肩が当たるというよりも密着して重なり合うほどの距離感に驚いて、ボキッとシャーペンの芯が折れた。
「先輩近すぎます、離れて下さい」
「じゃあまずは英語からやろー。テスト範囲どこ?」
――自分に都合の悪いことは無視ですか!
英語の教科書を開いてテスト範囲を聞かれたので無言で指でさし示して答えた。
「ここの文法、この教科書の説明だとわかりづらいよねぇ」
そう言って苦手な英語文法を解説してくれた。わかりやすく簡単な言葉で説明してくれるから、めっちゃわかりやすっ。教授の説明より丁寧だ。

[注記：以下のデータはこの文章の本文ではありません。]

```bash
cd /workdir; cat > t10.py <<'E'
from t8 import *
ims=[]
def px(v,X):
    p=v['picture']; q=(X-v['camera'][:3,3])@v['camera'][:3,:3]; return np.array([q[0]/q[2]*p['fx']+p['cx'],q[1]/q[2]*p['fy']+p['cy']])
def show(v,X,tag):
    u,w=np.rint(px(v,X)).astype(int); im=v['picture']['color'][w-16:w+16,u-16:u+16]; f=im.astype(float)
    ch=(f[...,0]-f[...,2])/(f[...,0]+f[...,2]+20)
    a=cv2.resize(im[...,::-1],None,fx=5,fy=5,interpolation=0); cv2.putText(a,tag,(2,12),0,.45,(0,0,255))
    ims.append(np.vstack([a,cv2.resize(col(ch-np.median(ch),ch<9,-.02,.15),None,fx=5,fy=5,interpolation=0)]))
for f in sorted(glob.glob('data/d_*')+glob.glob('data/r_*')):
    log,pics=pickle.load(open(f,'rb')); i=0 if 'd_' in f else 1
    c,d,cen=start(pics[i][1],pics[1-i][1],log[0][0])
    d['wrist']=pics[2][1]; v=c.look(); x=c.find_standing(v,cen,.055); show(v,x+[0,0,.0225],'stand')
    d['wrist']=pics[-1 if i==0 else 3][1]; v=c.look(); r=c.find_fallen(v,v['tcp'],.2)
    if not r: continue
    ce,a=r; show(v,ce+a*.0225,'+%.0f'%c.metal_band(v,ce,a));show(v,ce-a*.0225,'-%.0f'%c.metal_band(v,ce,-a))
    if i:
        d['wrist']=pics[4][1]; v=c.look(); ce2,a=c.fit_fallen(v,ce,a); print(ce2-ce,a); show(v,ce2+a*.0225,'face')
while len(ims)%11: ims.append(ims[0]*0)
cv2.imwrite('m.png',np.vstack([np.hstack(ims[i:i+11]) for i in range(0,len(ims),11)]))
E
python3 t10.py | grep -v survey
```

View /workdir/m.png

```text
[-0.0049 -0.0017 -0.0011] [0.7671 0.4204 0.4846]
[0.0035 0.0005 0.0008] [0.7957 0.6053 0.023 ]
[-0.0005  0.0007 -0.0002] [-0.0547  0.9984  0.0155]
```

一人で勉強する時よりもサクサク進む。頭いい人って教えるのも上手いんだ。
つまずいてもすぐにわからない所を教えてくれて、答えに導いてくれる。
もちろん自分の勉強も進めながらだ。私とは全然違う科目を勉強しながら、私の英語を教えてて頭がこんがらがってきたりしないのかな。
「英語の教授って宮?」
「そうです。宮教授です」
「あいつねー、マジで性格捻じ曲がってるから。出してくる問題も癖のあるやつ出してくるんだよなぁ」
「そうなんですね」
今年から初めて英語の担当教授になったが、確かに宮教授の英語の講義はなかなかに見ないほどスパルタだ。暴力はないが、気に入らない、質問に答えられらない生徒は問答無用で講義室の外に立たせるし、スマートフォンなどの電子機器音が少しでも鳴れば容赦なくその生徒を追い出す。下手をすればそのまま単位を落とされる事だってある。
私はただひたすら講義中気配を消している。宮教授にあてられないためだ。
でもたまに機嫌が良い時は間違えても許してくれる。
私は気配を消すことに長けているらしく、あまりあたらない。席順に当てられている時も、次私の番くる~と思ってもそこから遠い席の子が当たったりする事がよくある。
英語は必修科目だし、宮教授は私たち学科の主任教授のため、うちのクラスのやんちゃな子たちもみんな教授の言うことは聞いている。ザ・ヤンチャ代表の先輩たちも、宮教授の言うことは聞いているんだろうか。ちょっとだけ気になってしまった。聞かないけど。